Она третья за этот месяц, кто ушел таким путем.
Мы все опасаемся чумы, но если это чума, то это эпидемия, какой мы еще не знали. Ни сыпи, ни синяков, никаких признаков болезни, никаких симптомов. Усопший выглядит целым и невредимым, как будто к нему не прикасались, если не считать серебристых отметин на губах и на шее. Они умирают ни с того ни с сего – и старые, и молодые, и мужчины, и женщины, здоровые и немощные, крепкие и слабые – умирают все.
Поэтому ты не пишешь? Ты здоров, цел и невредим? Ты вообще жив? Или следующее письмо с твоим именем разобьет нам сердце и заставит организовать еще одни похороны?
Городские старожилы бормочут себе под нос зловещие предзнаменования. «Заколдованные, – говорят они. – Помеченные гоблинами. Проделки дьявола. Запомните наши слова: быть беде».
Помеченные гоблинами. Серебро на шее. Иней на губах. Я не знаю, что все это значит. Когда-то я верила, что любви достаточно для того, чтобы мир продолжал вращаться. Достаточно, чтобы преодолеть Древние законы. Постепенно в нашей скучной, отсталой деревушке происходит гибель здравого смысла, неприятие просвещенной мысли и возвращение к забытым ритуалам. Я тому свидетельница. Соль на каждом пороге, перед каждой дверью. Даже старый пастор защитил ступени нашей церкви от зла, нанеся на них сплошные белые линии, стирающие, однако, границы между верой и суеверием.

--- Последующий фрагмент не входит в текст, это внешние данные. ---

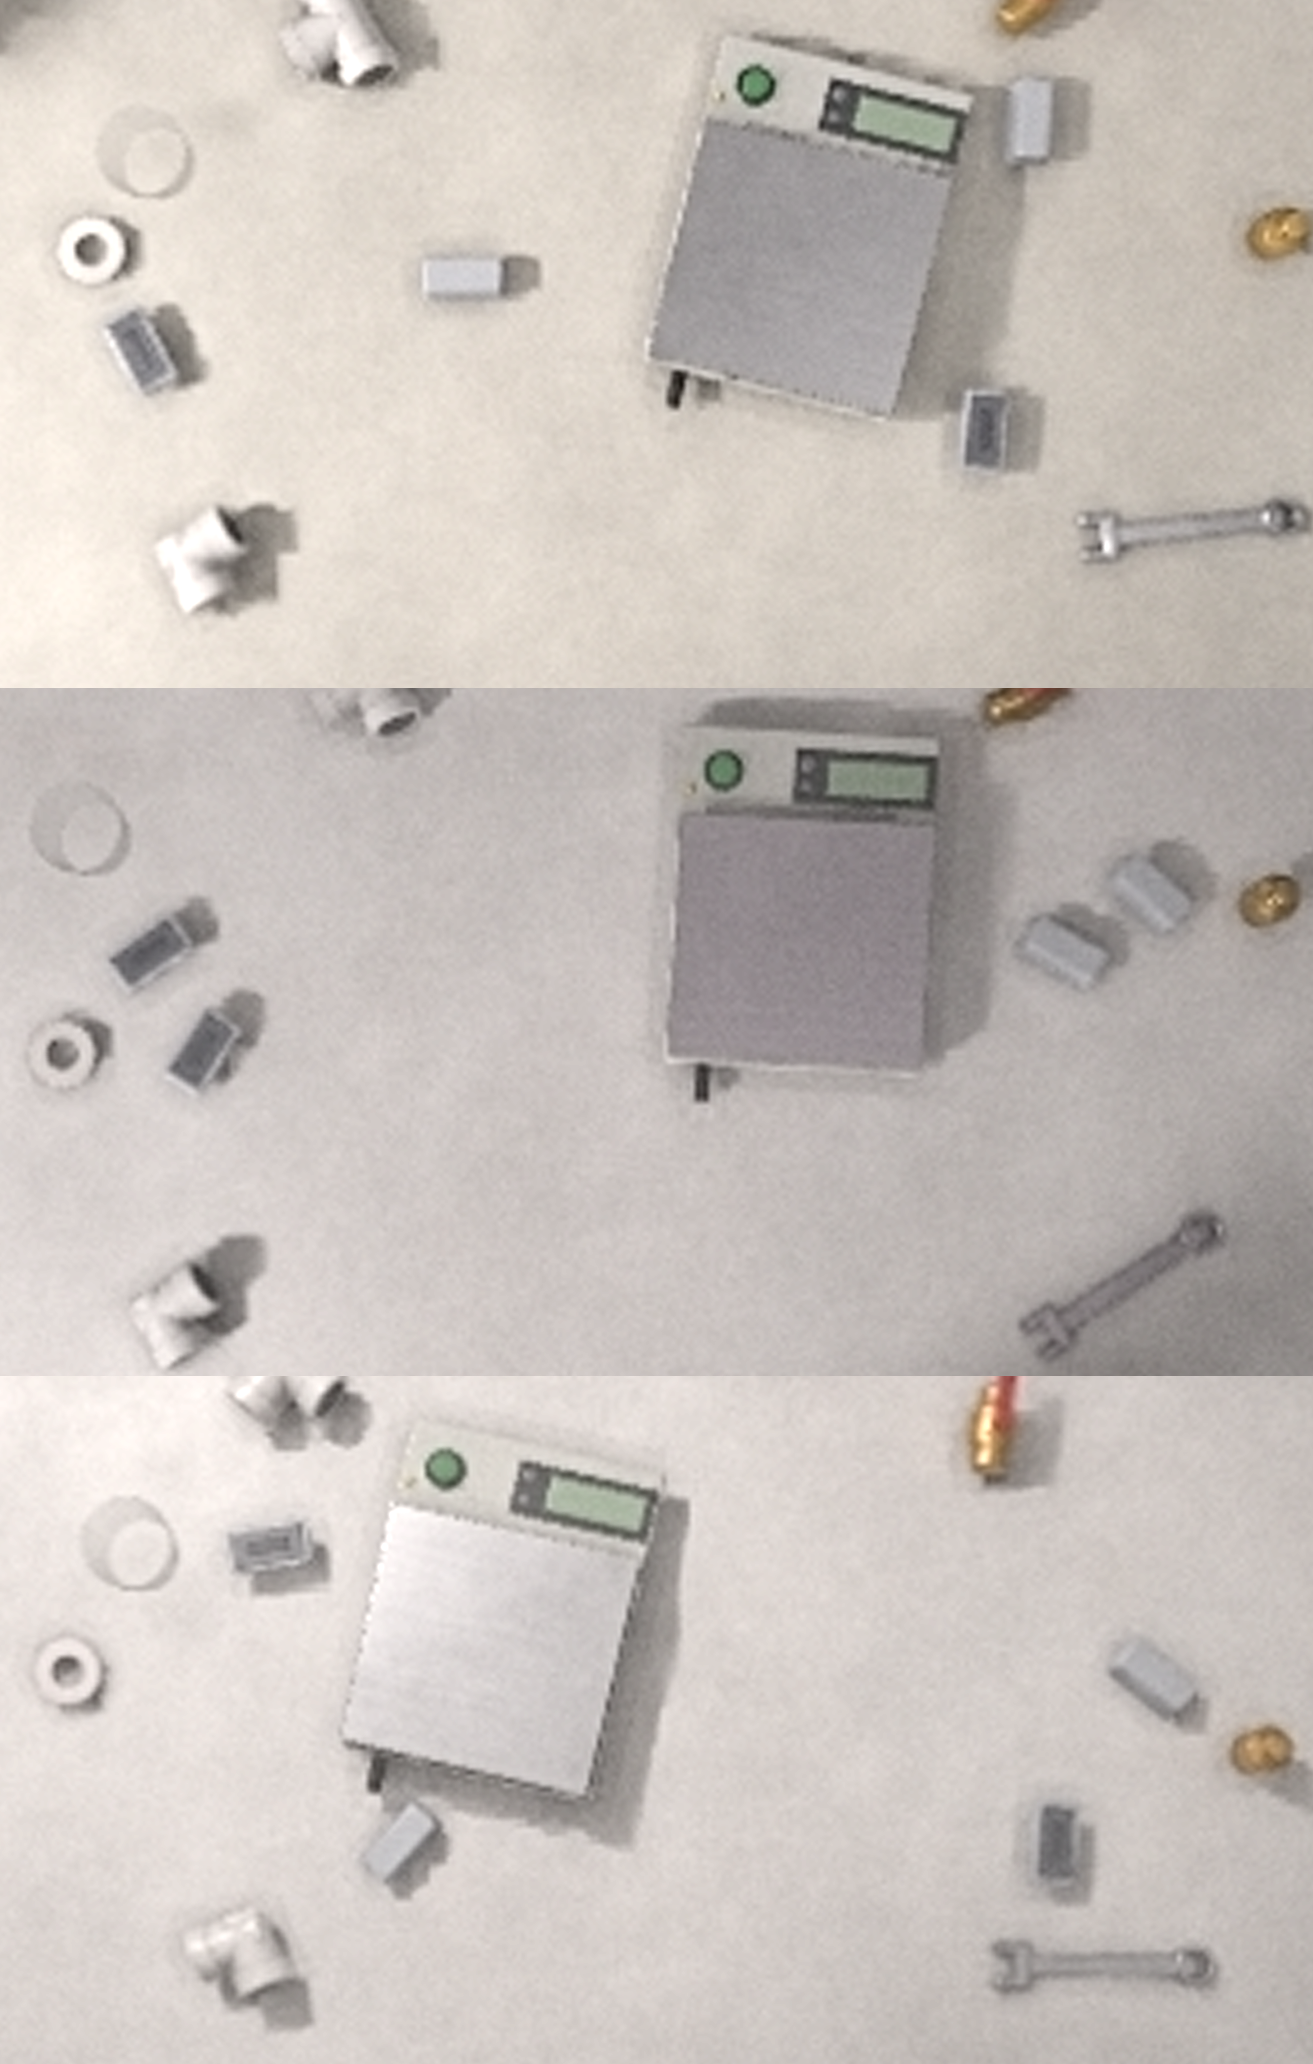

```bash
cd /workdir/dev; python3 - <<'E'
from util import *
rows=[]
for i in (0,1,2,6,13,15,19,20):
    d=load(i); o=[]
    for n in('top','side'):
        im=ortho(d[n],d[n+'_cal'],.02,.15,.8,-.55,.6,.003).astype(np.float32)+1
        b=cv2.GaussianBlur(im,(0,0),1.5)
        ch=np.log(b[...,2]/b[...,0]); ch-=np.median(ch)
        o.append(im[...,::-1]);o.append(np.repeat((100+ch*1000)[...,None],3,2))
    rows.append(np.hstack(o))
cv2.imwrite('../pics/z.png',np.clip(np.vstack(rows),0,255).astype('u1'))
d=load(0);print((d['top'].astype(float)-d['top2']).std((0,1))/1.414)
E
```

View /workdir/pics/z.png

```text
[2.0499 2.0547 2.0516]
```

От Констанцы никакого толку. Она в эти дни почти не разговаривает и совсем не похожа на ту бабушку, какая была у нас прежде. По правде говоря, она меня беспокоит. Констанца выходит из своих комнат очень редко, а когда выходит, мы не знаем, чего от нее ждать. Порой она присутствует в настоящем, все подмечает, раздражается и вспыхивает, как раньше, но в другие дни кажется, будто она живет в другом году или даже другой эпохе.
Кете и я каждый вечер послушно оставляем поднос с едой перед ее комнатой, но каждое утро он остается нетронутым. Она может откусить кусочек хлеба или сыра, или оставить капли молока на полу, похожие на следы шагов феи, но, кажется, единственное, чем живет Констанца, – так это страхом и верой в Эрлькёнига.
Но чтобы продолжать жить, одной веры недостаточно.
Помешательство у нее в крови, как говорит мама. Мания и меланхолия.
Помешательство.
Мама говорит, что наш отец пил, чтобы прогнать своих демонов и заглушить бурю внутри. Его дедушка, отец Констанцы, тонул в этом водовороте. Поначалу папа тонул в выпивке. Я этого не понимала, пока демоны не появились у меня самой.
Иногда я боюсь, что водоворот внутри меня. Помешательство, мания, меланхолия. Музыка, волшебство, воспоминания. Вихрь, кружащийся вокруг правды, которую я не хочу признавать. Я не сплю, поскольку боюсь знаков и чудес, которые вижу при пробуждении. Колючие виноградные лозы ранят здоровые ветви, невидимые черные когти стучат и клацают, а на лепестках распускающегося цветка выступает кровь.